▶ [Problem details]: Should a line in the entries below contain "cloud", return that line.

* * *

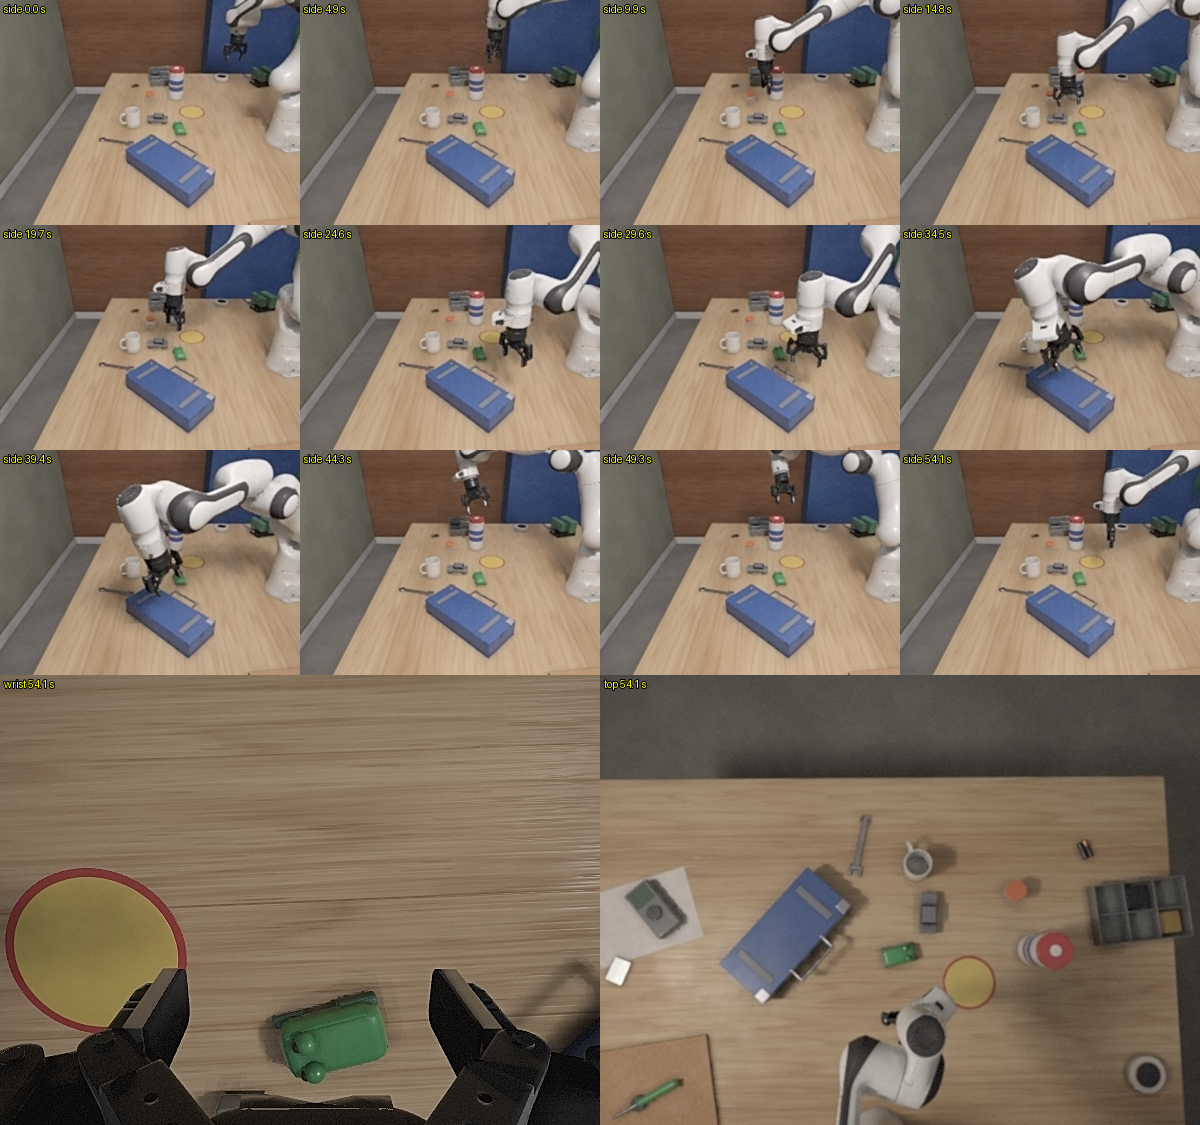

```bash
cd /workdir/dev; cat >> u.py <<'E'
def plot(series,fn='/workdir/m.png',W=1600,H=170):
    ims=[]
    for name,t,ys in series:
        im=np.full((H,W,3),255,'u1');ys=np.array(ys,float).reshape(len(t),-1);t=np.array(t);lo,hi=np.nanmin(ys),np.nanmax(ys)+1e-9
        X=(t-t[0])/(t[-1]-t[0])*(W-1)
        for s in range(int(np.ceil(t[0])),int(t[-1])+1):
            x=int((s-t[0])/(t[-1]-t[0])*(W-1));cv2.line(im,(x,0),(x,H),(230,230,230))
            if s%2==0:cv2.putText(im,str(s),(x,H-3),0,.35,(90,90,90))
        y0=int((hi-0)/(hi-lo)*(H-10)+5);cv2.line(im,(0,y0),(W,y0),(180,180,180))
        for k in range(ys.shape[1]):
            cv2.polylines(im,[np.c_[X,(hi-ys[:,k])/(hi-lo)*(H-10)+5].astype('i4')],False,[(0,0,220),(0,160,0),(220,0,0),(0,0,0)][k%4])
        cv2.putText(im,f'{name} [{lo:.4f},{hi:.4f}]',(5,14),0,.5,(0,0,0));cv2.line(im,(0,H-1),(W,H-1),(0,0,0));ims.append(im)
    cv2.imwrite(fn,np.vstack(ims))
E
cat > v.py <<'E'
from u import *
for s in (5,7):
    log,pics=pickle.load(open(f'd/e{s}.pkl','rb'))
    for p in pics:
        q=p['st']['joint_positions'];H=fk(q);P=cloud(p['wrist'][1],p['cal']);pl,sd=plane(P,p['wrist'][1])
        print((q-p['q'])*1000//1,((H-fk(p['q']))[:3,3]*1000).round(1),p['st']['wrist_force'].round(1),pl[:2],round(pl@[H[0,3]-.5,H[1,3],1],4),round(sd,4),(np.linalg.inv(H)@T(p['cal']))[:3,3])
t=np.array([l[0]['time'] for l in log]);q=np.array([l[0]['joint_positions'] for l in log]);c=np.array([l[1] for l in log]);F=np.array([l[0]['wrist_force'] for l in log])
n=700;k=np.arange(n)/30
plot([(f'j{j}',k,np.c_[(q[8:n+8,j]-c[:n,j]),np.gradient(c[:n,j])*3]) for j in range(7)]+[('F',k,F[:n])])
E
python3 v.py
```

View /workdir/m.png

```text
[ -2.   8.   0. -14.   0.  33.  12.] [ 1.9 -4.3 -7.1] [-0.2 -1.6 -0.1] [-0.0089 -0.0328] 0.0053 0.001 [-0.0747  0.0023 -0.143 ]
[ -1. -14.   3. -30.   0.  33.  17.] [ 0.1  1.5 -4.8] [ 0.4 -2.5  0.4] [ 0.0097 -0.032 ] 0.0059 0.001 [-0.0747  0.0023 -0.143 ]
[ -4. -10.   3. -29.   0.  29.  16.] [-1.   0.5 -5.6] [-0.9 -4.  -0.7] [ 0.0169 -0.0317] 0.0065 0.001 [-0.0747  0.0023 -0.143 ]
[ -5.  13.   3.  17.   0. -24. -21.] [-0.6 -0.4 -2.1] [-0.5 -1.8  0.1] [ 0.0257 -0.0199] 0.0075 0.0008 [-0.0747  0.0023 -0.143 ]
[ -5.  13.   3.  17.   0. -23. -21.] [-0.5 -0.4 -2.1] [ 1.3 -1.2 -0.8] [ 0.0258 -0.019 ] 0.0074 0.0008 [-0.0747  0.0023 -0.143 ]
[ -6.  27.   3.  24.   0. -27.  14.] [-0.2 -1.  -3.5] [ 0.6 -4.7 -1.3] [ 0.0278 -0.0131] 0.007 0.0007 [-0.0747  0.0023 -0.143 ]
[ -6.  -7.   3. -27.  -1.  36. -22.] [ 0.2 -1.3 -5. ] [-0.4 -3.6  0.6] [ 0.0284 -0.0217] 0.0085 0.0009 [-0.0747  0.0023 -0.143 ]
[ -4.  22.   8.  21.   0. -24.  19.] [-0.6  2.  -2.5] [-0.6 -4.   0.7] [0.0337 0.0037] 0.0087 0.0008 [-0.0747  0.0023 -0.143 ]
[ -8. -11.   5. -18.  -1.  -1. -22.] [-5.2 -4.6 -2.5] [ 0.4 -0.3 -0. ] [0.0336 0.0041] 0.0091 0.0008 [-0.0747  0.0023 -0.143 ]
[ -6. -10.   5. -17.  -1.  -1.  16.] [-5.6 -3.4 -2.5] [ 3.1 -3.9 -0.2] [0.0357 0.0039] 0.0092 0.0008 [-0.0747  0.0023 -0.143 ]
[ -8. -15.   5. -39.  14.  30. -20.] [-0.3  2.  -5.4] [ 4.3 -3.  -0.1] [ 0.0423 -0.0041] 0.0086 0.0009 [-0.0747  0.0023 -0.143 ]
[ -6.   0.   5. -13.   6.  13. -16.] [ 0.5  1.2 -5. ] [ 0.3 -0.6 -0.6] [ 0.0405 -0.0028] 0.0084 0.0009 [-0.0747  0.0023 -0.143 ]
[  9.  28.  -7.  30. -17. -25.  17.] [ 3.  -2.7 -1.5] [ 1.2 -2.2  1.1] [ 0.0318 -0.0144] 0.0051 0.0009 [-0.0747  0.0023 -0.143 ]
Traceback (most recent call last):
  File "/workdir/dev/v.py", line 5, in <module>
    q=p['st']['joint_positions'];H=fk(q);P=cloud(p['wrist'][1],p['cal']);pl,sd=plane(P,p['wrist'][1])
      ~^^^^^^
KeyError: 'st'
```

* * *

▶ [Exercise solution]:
        q=p['st']['joint_positions'];H=fk(q);P=cloud(p['wrist'][1],p['cal']);pl,sd=plane(P,p['wrist'][1])
    q=p['st']['joint_positions'];H=fk(q);P=cloud(p['wrist'][1],p['cal']);pl,sd=plane(P,p['wrist'][1])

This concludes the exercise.